Cordy Ryman’s Playful Remix of Minimalism

The son of legendary painters, Ryman has developed his own visual language, transforming aspects of his parents’ work, and Minimalism, into something recognizably his.

Cordy Ryman’s Playful Remix of Minimalism
One of a group of new paintings in Cordy Ryman's Brooklyn studio. (all photos courtesy the artist)

Cordy Ryman is in an unenviable position. He is the youngest son of the artist Robert Ryman, who was married to the esteemed critic Lucy Lippard, with whom he had a son, Ethan. After that marriage ended in divorce in 1966, he married the painter Merrill Wagner and they had two children, Will and Cordy. All three sons are artists. Despite this formidable legacy, he has developed his own visual language, transforming aspects of his parents’ work, and Minimalism, into something recognizably his. 

I came to this conclusion while spending the afternoon in Ryman’s Brooklyn studio, discussing his work, all of which he constructs from either 4-by-8-foot sheets or 2-by-4-inch wood boards. From there, he uses every type of acrylic paint, from matte to glossy, and is open to any color. If a piece comes back from an exhibition, he will often use it to make another one. No work is finalized until it finds a new home; everything can be made into something else. His practice is based on keeping all the elements in play while being open to the possibilities of the materials that he has on hand. 

A selection of paintings in Ryman's studio.

According to Ryman, the only advice his father ever gave him was essentially: If you try to do what others are doing, you will always be two steps behind. If you try to anticipate what the art market wants, you will not be doing what is yours. No matter what is going on, you should always follow your own path. 

Despite working within the parameters of his materials, his art is playful, inventive, and exuberant. Ryman does not disguise the wood, even when he covers it with paint. One of the first paintings I noticed in his studio was a 4-by-8 sheet of plywood filled with elongated brown, white, and gray shapes pressing against a lichen green and a dried-blood form. Each shape is a vacuole. By having the woodgrain determine where to apply the paint, and being particular about his color palette, Ryman arrived at an original composition. 

Circles of different sizes covered the other paintings. Some of the larger pieces included clusters of these circles with one hue dominating. For other works, the circles were rendered on blocks arranged in a grid. In others still, he affixed small, painted scraps to the surface. Working only on wood and using an abstract vocabulary of circles and lines, he seemed determined not to repeat himself. 

Another new work for an upcoming exhibition.

In one section of his studio, dozens of different-sized blocks of wood protruded from a taped-off section of the wall. Many were small enough to fit in the palm of your hand, and each was painted differently. He told me they are for a show this spring at Thomas Park Gallery in Seoul, South Korea. 

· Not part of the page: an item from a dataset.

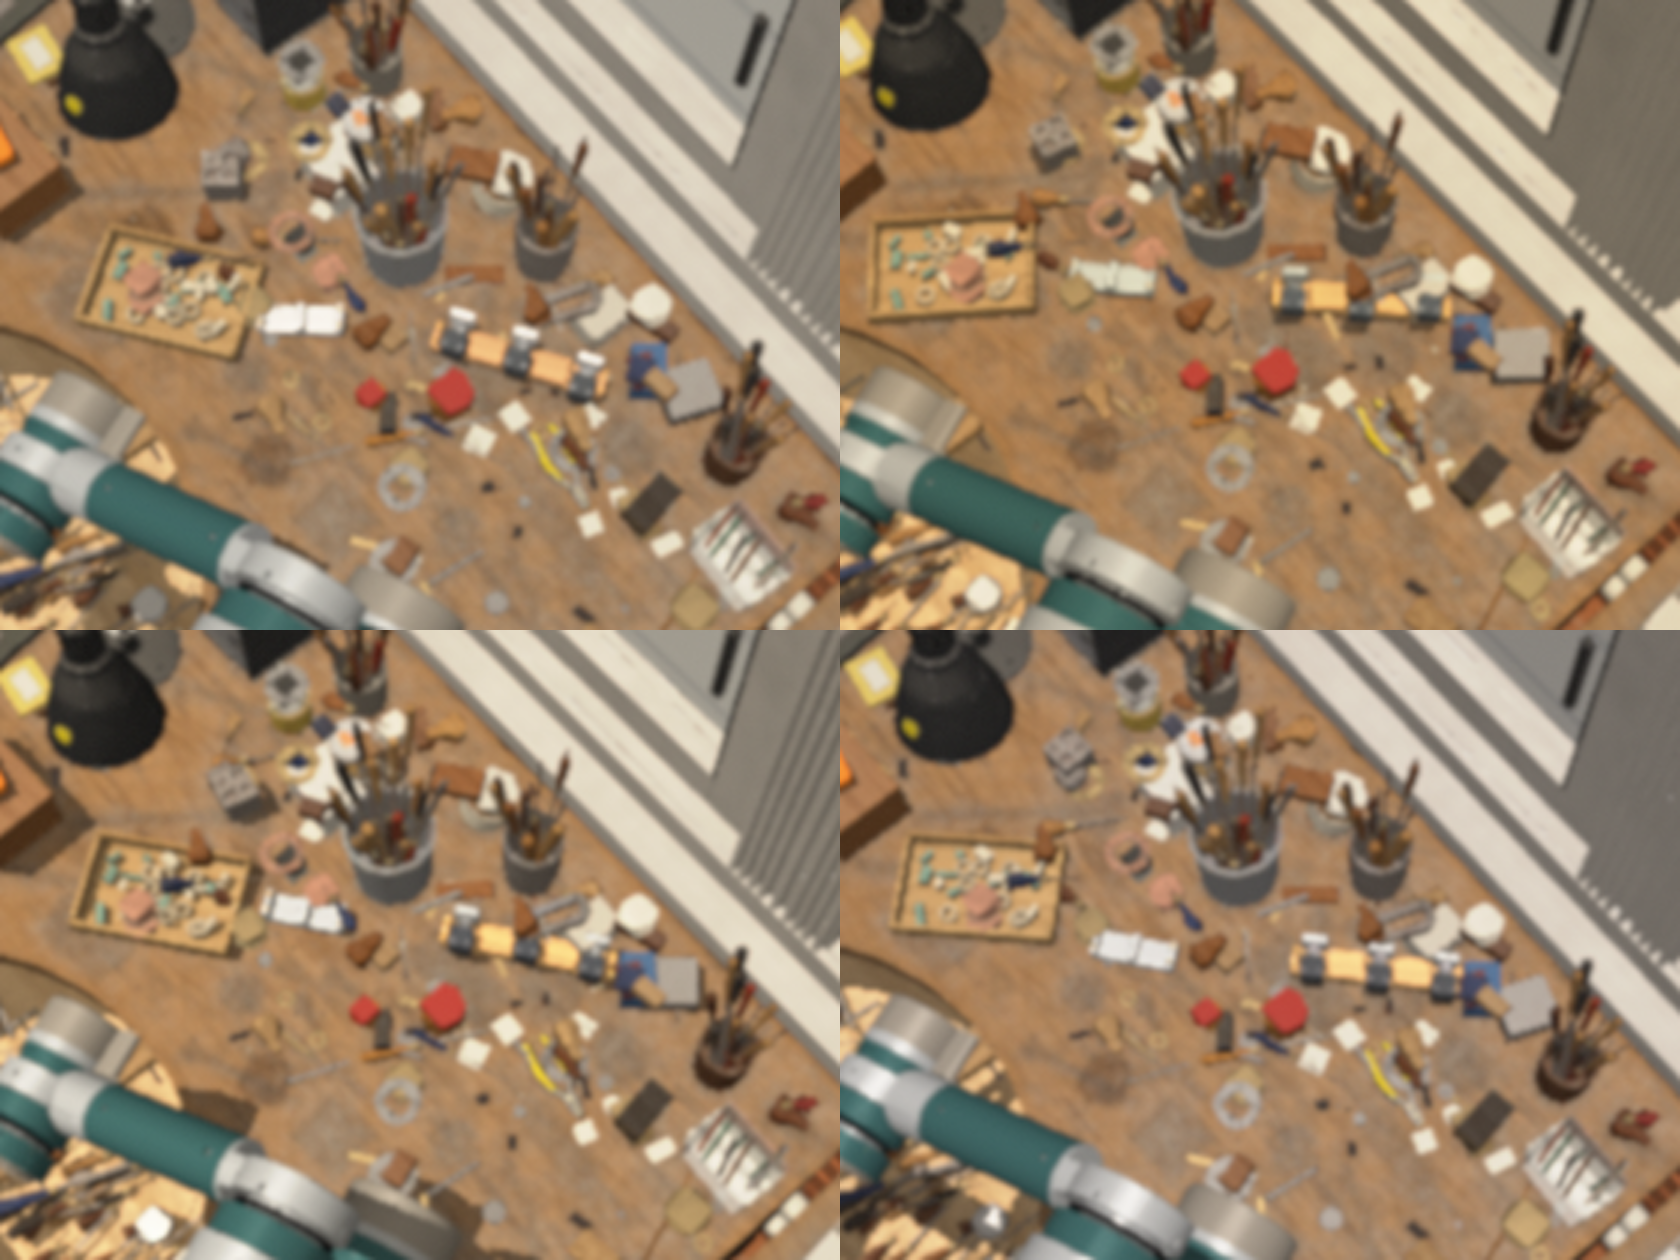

A group of painted lengths of wood that can be glued together or joined using eye-hooks and an oval ring are another example of the expansiveness of his practice using limited means. In some cases, the latter were arranged in concentric squares and rectangles. When he attached the top part to the wall, the pieces might hang down stiffly, or sit at different angles that can be moved and arranged, depending on how Ryman joined the separate sections. The pieces that can be arranged invite viewers to decide on their orientation to floor and wall. These and other works, such as a stack of open boxes partially covered in paint, seemed to me to undermine the seriousness and self-importance of signature Minimalist works by artists such as Donald Judd. I don’t think Ryman is critiquing historical Minimalism so much as saying, “Loosen up. Don’t take yourself so seriously.”

An example of Ryman's guidance by his materials.

One artist who came to mind while I was at Ryman’s studio was André Cadere. In 1972, after making paintings that combined folk art and psychedelia, Cadere began constructing bars of precise, tightly joined, rounded wood forms, which he called barres de bois rond (round wooden bars). He would carry them around and place them in different exhibitions by other artists, including On Kawara and Robert Ryman, who bought at least one for his collection. The difference — and it is significant — is that Cadere employed an idiosyncratic mathematical sequence to decide the order of the colors (including a deliberate error in color placement) and number of segments. Cadere’s system had a rigidity to it that one doesn’t find in Ryman’s work. 

How do we categorize Ryman’s art? Is it painting or sculpture or both? This is one of its beautiful paradoxes: it is both formally rigorous and openly playful. In his humble materials I see him rejecting the current trend toward costly fabrication, one legacy of a certain strain of Minimalism. And yet I don’t see his work as a corrective because, frankly, he is having far too much fun.